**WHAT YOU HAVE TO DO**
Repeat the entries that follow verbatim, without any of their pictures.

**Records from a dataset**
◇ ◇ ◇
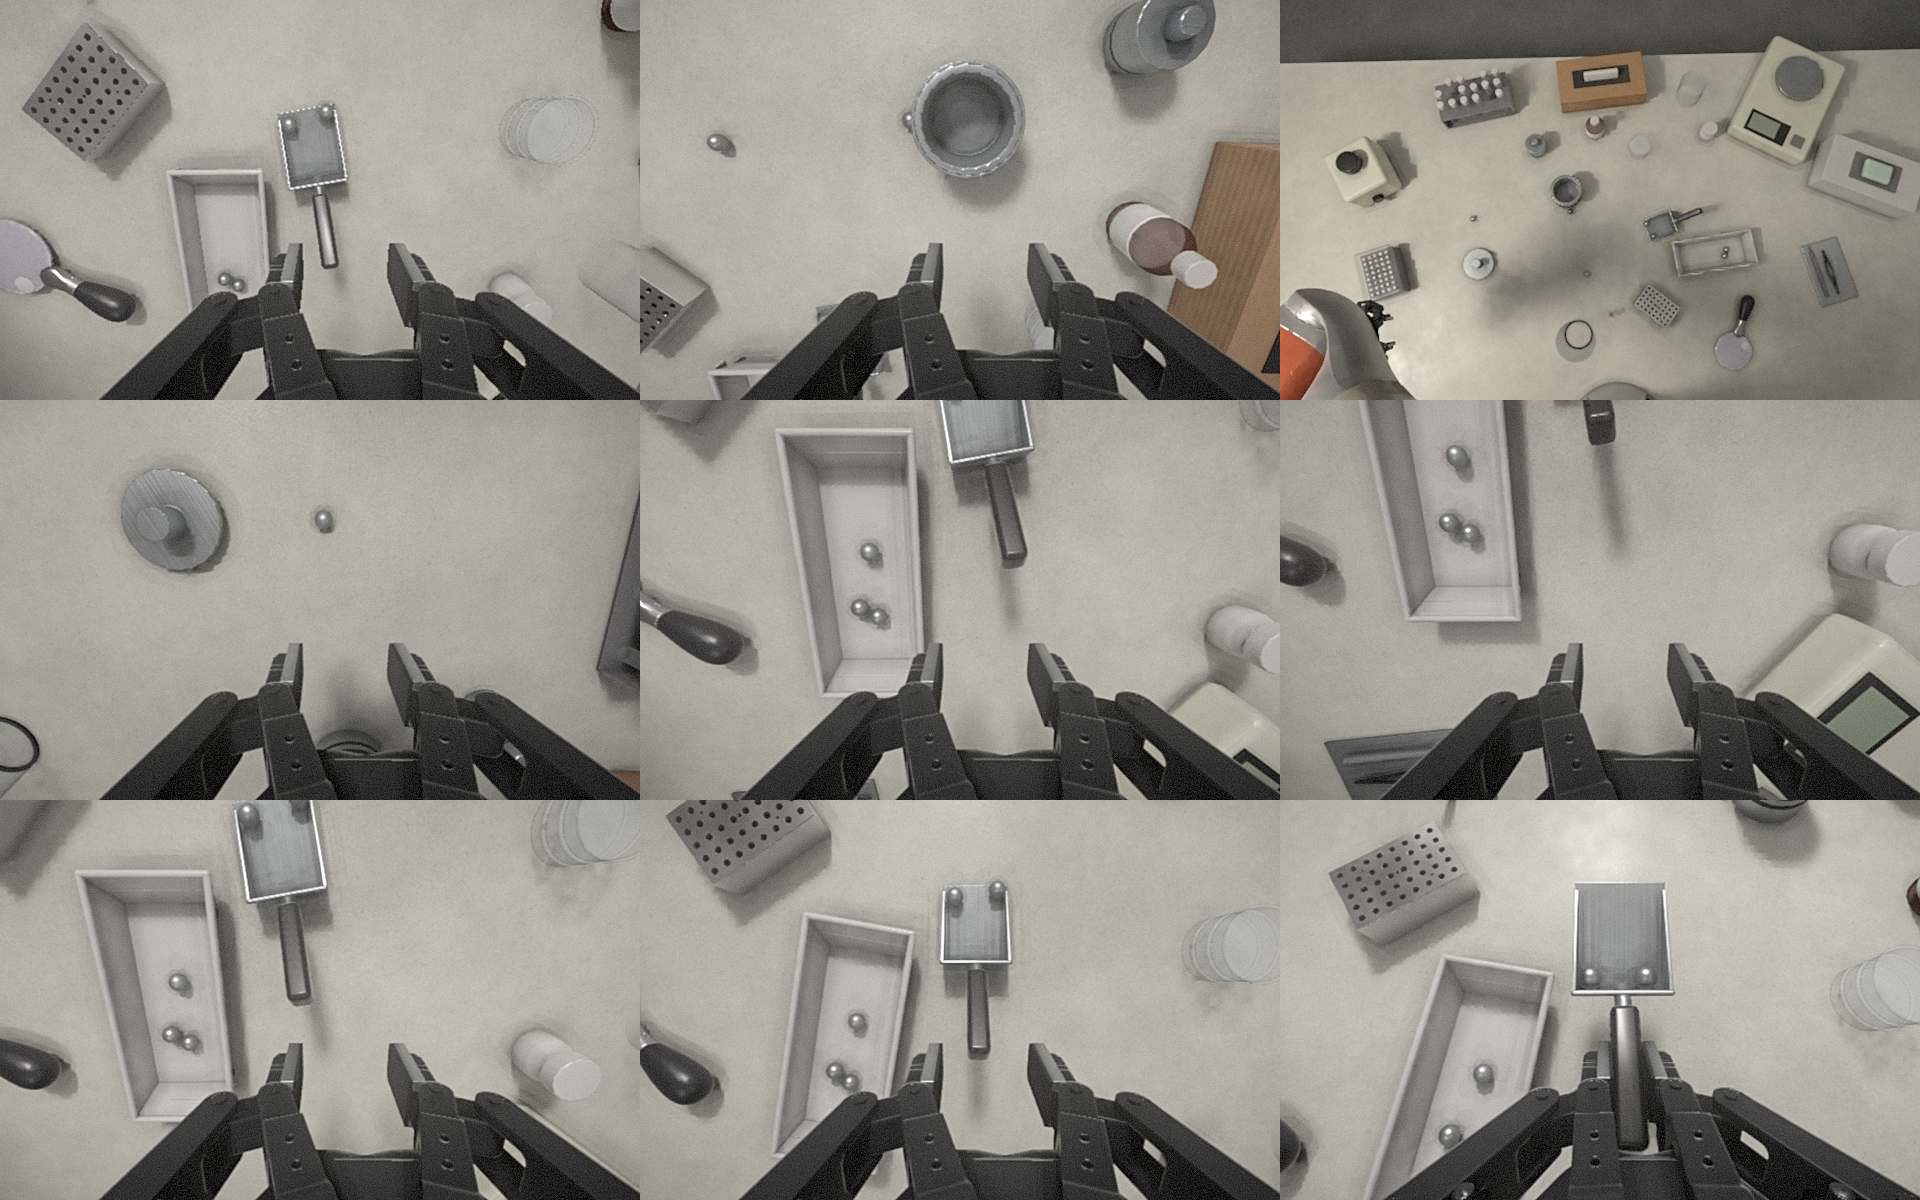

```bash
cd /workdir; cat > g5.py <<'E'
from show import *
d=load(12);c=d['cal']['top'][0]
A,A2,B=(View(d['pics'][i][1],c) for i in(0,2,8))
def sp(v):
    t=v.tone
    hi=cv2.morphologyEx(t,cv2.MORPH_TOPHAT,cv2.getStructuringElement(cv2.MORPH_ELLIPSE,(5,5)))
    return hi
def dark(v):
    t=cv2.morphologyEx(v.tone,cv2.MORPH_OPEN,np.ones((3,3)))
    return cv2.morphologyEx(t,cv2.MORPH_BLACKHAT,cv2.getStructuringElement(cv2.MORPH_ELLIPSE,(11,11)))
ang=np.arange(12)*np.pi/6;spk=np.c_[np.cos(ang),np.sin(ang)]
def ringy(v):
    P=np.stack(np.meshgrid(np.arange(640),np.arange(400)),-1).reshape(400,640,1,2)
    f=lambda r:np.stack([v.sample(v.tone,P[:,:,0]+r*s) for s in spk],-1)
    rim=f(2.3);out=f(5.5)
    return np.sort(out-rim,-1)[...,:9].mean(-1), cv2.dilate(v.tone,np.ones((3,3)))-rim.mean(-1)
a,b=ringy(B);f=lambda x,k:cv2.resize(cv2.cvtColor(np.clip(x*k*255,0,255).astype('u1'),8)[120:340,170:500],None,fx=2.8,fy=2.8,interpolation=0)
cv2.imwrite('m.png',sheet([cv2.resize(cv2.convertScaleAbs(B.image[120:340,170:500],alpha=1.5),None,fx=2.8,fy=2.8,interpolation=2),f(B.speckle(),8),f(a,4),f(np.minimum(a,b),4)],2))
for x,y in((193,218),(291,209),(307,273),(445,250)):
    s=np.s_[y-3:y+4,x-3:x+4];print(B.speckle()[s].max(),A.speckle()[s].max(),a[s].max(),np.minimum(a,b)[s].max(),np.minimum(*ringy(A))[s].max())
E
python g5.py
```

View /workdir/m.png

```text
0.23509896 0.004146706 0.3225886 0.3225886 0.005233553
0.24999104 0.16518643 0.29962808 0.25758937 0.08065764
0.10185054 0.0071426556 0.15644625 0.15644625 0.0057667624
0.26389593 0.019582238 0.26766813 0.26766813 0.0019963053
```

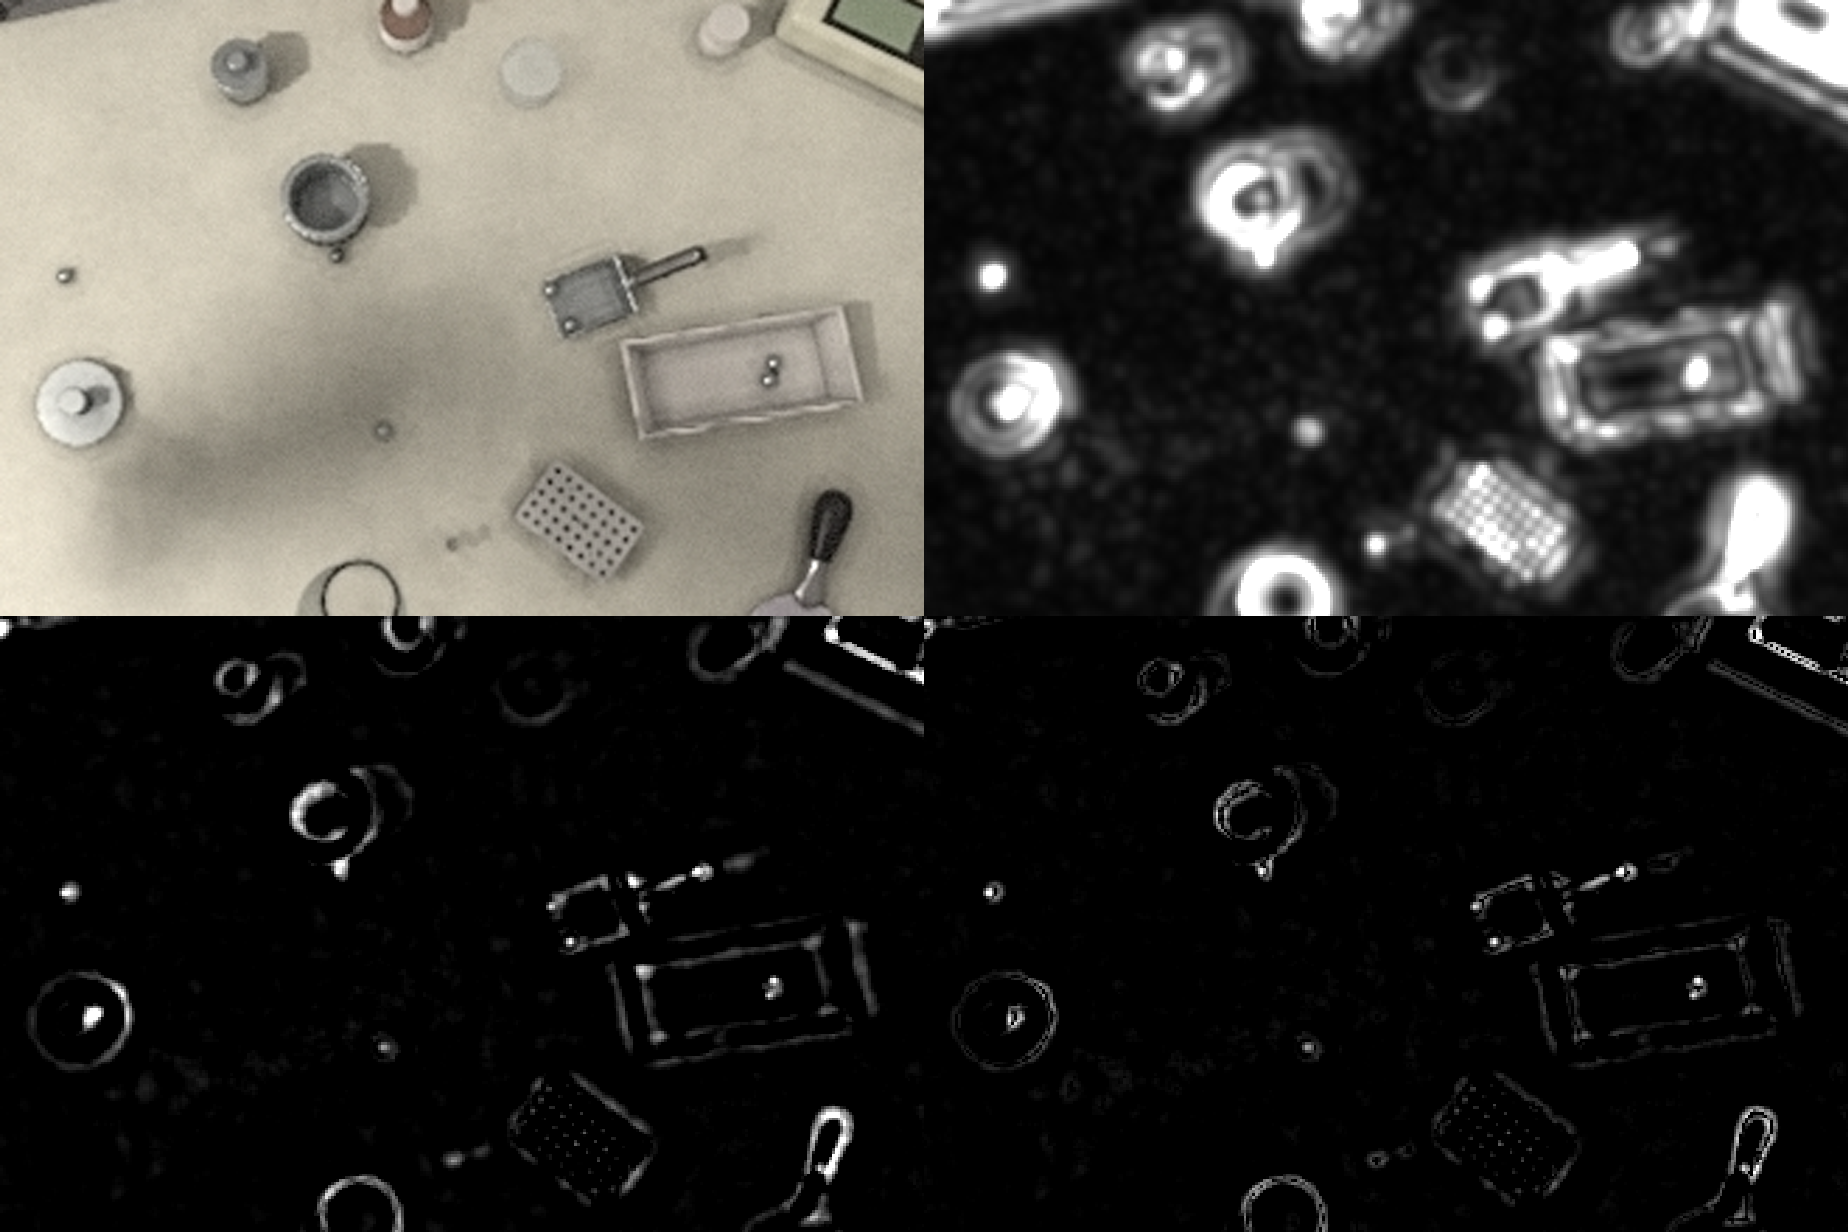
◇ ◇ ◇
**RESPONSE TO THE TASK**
```bash
cd /workdir; cat > g5.py <<'E'
from show import *
d=load(12);c=d['cal']['top'][0]
A,A2,B=(View(d['pics'][i][1],c) for i in(0,2,8))
def sp(v):
    t=v.tone
    hi=cv2.morphologyEx(t,cv2.MORPH_TOPHAT,cv2.getStructuringElement(cv2.MORPH_ELLIPSE,(5,5)))
    return hi
def dark(v):
    t=cv2.morphologyEx(v.tone,cv2.MORPH_OPEN,np.ones((3,3)))
    return cv2.morphologyEx(t,cv2.MORPH_BLACKHAT,cv2.getStructuringElement(cv2.MORPH_ELLIPSE,(11,11)))
ang=np.arange(12)*np.pi/6;spk=np.c_[np.cos(ang),np.sin(ang)]
def ringy(v):
    P=np.stack(np.meshgrid(np.arange(640),np.arange(400)),-1).reshape(400,640,1,2)
    f=lambda r:np.stack([v.sample(v.tone,P[:,:,0]+r*s) for s in spk],-1)
    rim=f(2.3);out=f(5.5)
    return np.sort(out-rim,-1)[...,:9].mean(-1), cv2.dilate(v.tone,np.ones((3,3)))-rim.mean(-1)
a,b=ringy(B);f=lambda x,k:cv2.resize(cv2.cvtColor(np.clip(x*k*255,0,255).astype('u1'),8)[120:340,170:500],None,fx=2.8,fy=2.8,interpolation=0)
cv2.imwrite('m.png',sheet([cv2.resize(cv2.convertScaleAbs(B.image[120:340,170:500],alpha=1.5),None,fx=2.8,fy=2.8,interpolation=2),f(B.speckle(),8),f(a,4),f(np.minimum(a,b),4)],2))
for x,y in((193,218),(291,209),(307,273),(445,250)):
    s=np.s_[y-3:y+4,x-3:x+4];print(B.speckle()[s].max(),A.speckle()[s].max(),a[s].max(),np.minimum(a,b)[s].max(),np.minimum(*ringy(A))[s].max())
E
python g5.py
```

View /workdir/m.png

```text
0.23509896 0.004146706 0.3225886 0.3225886 0.005233553
0.24999104 0.16518643 0.29962808 0.25758937 0.08065764
0.10185054 0.0071426556 0.15644625 0.15644625 0.0057667624
0.26389593 0.019582238 0.26766813 0.26766813 0.0019963053
```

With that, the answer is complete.